Tuesday, 26 August 2014

Hypothyroidism

2009. I'd just had another baby (Jacob) and finished with court. So it was no surprise that I felt utterly wrecked in every way. My energy reserves were depleted, my mood perpetually low, my mind was foggy, my skin was dull and I just couldn't shake the weight.
I went along to my GP, expecting to be told it was perfectly normal  to be feeling like this after baby no. 6. He didn't say that. Instead, he ordered a whole host of tests , the results of which led to a diagnosis of hypothyroidism (underactive thyroid).


This doctor, however, was very switched on and he suspected that what I actually had was postpartum thyroiditis, a condition that occurs in the first year after childbirth, and often resolves itself in time without medical intervention. He gave me some supplements and asked me to come back for another assessment once I had stopped breastfeeding.


I did, and just as he'd predicted, my thyroid function had returned to normal.


Fast forward 3 years, Taj is born and again, the symptoms return with a vengeance. My doctor has since returned to his homeland, and so I have to see someone else. Again, my tests show that I have an underactive thyroid. This time, the doctor wants to medicate, and it takes quite a bit of pleading on my part to convince him to wait it out until I have finished breastfeeding to retest.


I have since stopped. Only now has it dawned on me that I am well and truly overdue for my follow-up assessment. Only now, as I sit here experiencing all of those symptoms still, 3 months after weaning, am I dreading the likely diagnosis of hypothyroidism.

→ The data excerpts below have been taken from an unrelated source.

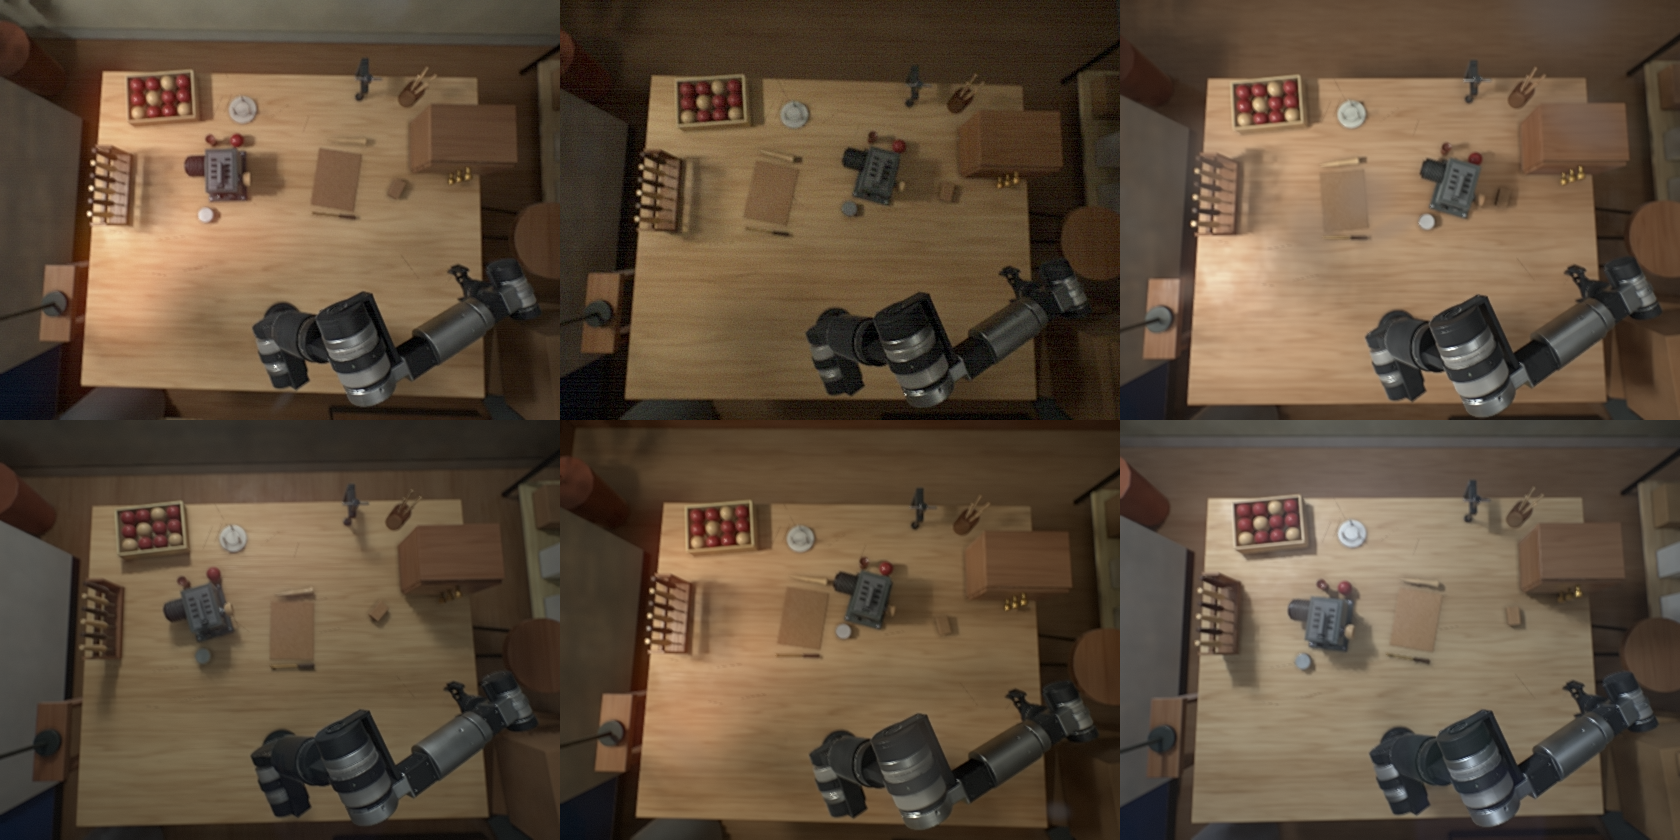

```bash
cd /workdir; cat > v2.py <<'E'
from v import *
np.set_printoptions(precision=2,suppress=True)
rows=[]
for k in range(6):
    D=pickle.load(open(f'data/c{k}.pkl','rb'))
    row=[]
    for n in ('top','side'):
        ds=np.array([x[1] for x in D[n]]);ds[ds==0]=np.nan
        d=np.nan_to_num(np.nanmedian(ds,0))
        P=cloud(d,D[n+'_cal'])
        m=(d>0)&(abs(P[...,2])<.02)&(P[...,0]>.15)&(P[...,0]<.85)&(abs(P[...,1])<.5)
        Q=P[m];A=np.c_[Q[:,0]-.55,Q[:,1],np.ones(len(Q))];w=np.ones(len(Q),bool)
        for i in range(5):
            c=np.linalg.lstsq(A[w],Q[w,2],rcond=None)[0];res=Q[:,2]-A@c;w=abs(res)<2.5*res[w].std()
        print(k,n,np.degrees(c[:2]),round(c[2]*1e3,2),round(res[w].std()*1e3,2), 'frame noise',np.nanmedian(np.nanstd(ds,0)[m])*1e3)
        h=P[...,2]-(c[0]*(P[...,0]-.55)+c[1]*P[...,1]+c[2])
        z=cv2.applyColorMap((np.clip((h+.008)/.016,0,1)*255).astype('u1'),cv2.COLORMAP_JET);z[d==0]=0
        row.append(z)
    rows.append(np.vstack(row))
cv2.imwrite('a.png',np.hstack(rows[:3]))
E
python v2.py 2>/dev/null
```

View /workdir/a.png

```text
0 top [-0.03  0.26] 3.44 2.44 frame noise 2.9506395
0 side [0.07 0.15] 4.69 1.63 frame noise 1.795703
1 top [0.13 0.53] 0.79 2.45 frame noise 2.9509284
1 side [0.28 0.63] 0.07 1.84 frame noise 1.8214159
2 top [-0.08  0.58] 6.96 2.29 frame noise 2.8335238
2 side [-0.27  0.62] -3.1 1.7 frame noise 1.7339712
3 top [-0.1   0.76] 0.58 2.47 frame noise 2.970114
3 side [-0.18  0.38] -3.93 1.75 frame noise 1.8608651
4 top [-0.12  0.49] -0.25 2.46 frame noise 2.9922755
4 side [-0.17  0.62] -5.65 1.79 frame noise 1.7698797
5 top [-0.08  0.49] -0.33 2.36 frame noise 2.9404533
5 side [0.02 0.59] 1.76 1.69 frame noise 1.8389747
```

I have never been a fan of medication. I will always opt for the natural alternative where possible, even for my family. So the prospect of possibly being put on lifelong medication really scares me. I believe that everything we put into our bodies have consequences, most of which we may not be aware of.  I hate the idea that I might be forever dependent on a drug that whilst 'fixing' some things, may be altering or damaging other things.


Vent over. I will be taking myself to the doctor on Thursday, when the children are in day care. Until then, I will pray that all is well and that these symptoms are just those of a healthy, over-stretched mum.